I bought myself a Polly Anna Club Badge to prove my membership.

Several years ago (approximately three posts in Gina’s Blog Time) I mentioned that I had reconnected with my paternal clan after a couple of decades without contact. It was kind of a strange feeling that. I’ve known and been connected to these folks my entire life and knew a little more than nothing about them.

Remember those reunion episodes that every talk show hosted about once a month through the 80s and 90s? Well, I watched those with special interest because my magical thinking brain kept telling me, “Someday you may have to break down and call Donahue/Jerry/Oprah to get your family back. You need to know how this works.”

Well, I didn’t have to invite the entire planet to my family reunion, but that doesn’t mean that the magical thinking stopped there. What you typically saw on those shows was a tearful reunion with lots of hugging and crying and some sense that everyone would leave the set and be the Brady Bunch and live Happily Ever After. The End.

Um. I hate to break it to you, but it doesn’t seem to work that way. And, as much as I love to read, I haven’t found a manual that explains how it is supposed to work. What I have found is that regardless of your best intentions and your desire to find common ground, this whole rebuilding-a-family-from-scratch thing is hard work.

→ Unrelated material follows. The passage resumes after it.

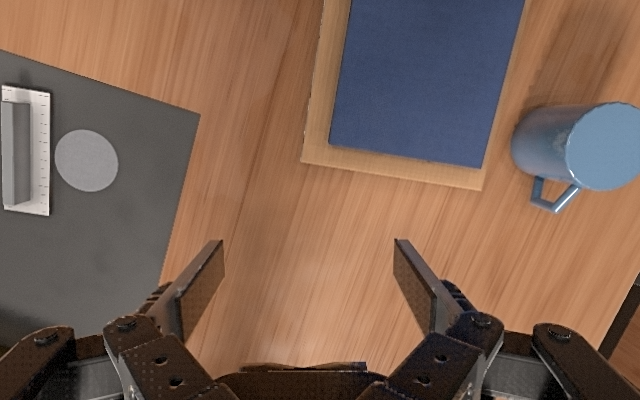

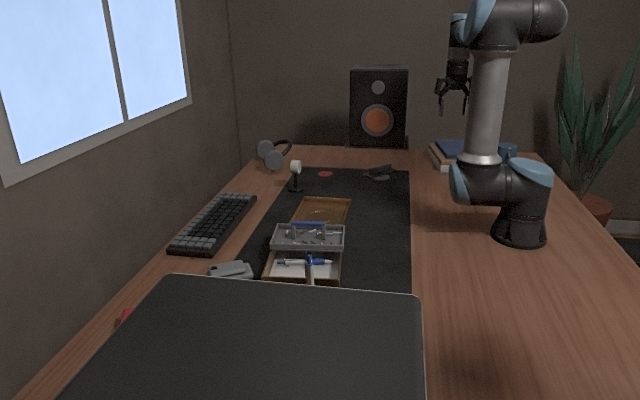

As part of that process, I sent one of my sisters a link to this blog. I thought it might give her some insight into the person I am, what I care about, and how I got to this point in my life. It was pretty terrifying to open up in this way. Yes, this is a public blog, but there seems to be a difference between writing for strangers and having someone you actually (sort of) know and (truly) love reading your rants about strangers hogging the gym machines.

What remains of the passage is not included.